The issues discussed in the book relate well to current political debates. Many propose that the correct solution to environmental problems would be a market based solution. However, Robbins’ opinion seems to be that these solutions usually fail to take into account the non-human subjects and therefore cannot actually solve the underlying problem (Robbins 2007, p.136). An example is how companies sell chemicals which kill nematodes, and then sell nematodes again citing their benefits. It would have been better to not have added chemicals in the first place (Robbins 2007, p.68). Cost externalization is another important debate. Can all non-monetary costs (externalities) be factored into a tax or quota? Similar to how the carbon tax is taking so much effort and time to implement; is it possible to have a tax for every kind of pollution? Lastly, should the state have more responsibility in controlling chemicals and health standards? Would te deregulation of lawn chemicals undermine the safety of the environment and inhabitants?

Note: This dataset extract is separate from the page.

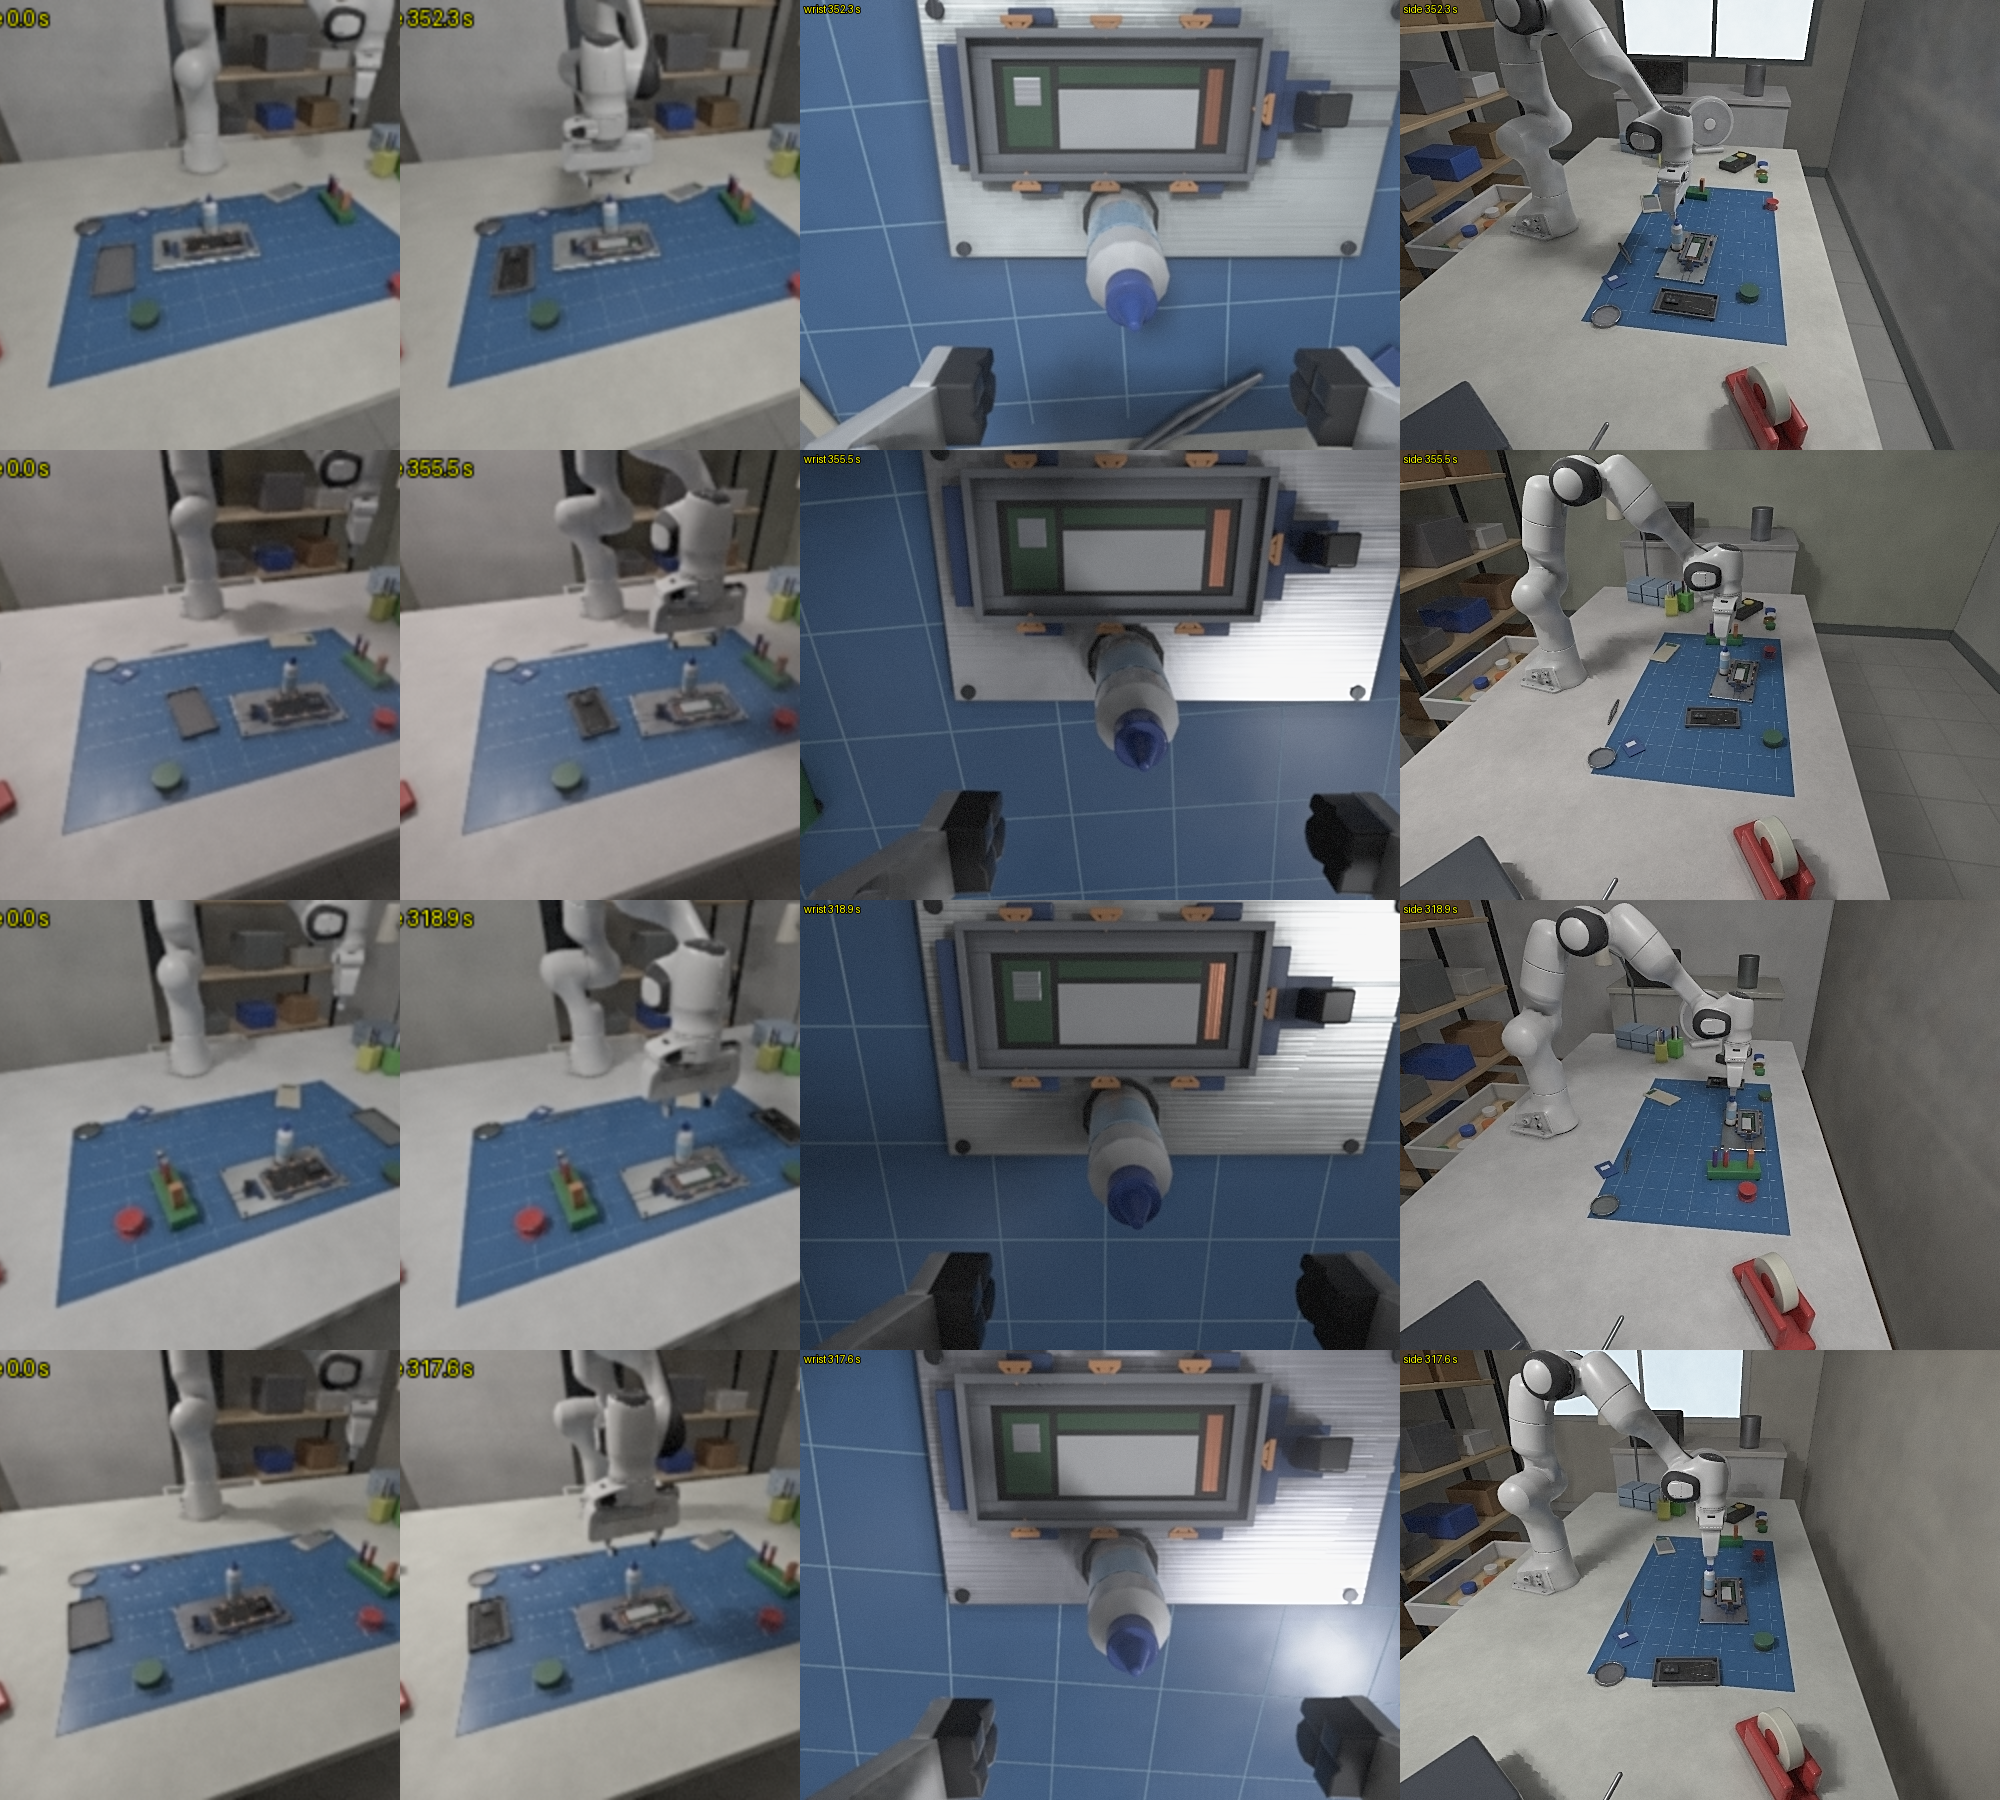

I think the book brings a very new and interesting perspective; I have never thought of how powerful nonhuman actors can be in such a relationship. It seems like humans and non-humans are co-evolving, instead of an object-subject power dynamic which is the dominant paradigm. Other book reviews seem to agree that Lawn People highlights important topics, however, some reviewers are sceptical of how important the lawn is to influence the outcome of human actions (Thompson 2008). I think whether or not the relationship can be proved, there is definitely a way to advance collective understanding of similar networks because the theory can be applied to many other relationships. As one reviewer said, “the major theoretical contribution of this book is the integration of a theory of the subject (Guthman 2008).” The holes of the argument, which I have discussed before, are not an attack to the fundamental theory, but rather suggestions to make the theory more convincing and applicable to a variety of places.

Works Cited

Ginn, Franklin. “Lawn people: how grasses, weeds and chemicals make us who we are.” Environment and Planning A, volume 39, pages 3028 ^ 3036 39 (2007): 3031-3033.

Guthman, Julie. “Lawn People: How Grasses, Weeds, and Chemicals Make Us Who We Are.” The Professional, 2008: 60:3,425 — 426.

Robbins, Paul. Lawn People: How Grasses, Weeds, and Chemicals Make Us Who We Are. Philadelphia: Temple University Press, 2007.

Thompson, Ian. “Book Reviews.” Landscape Research 33, no. 4 (August 2008): 503–507.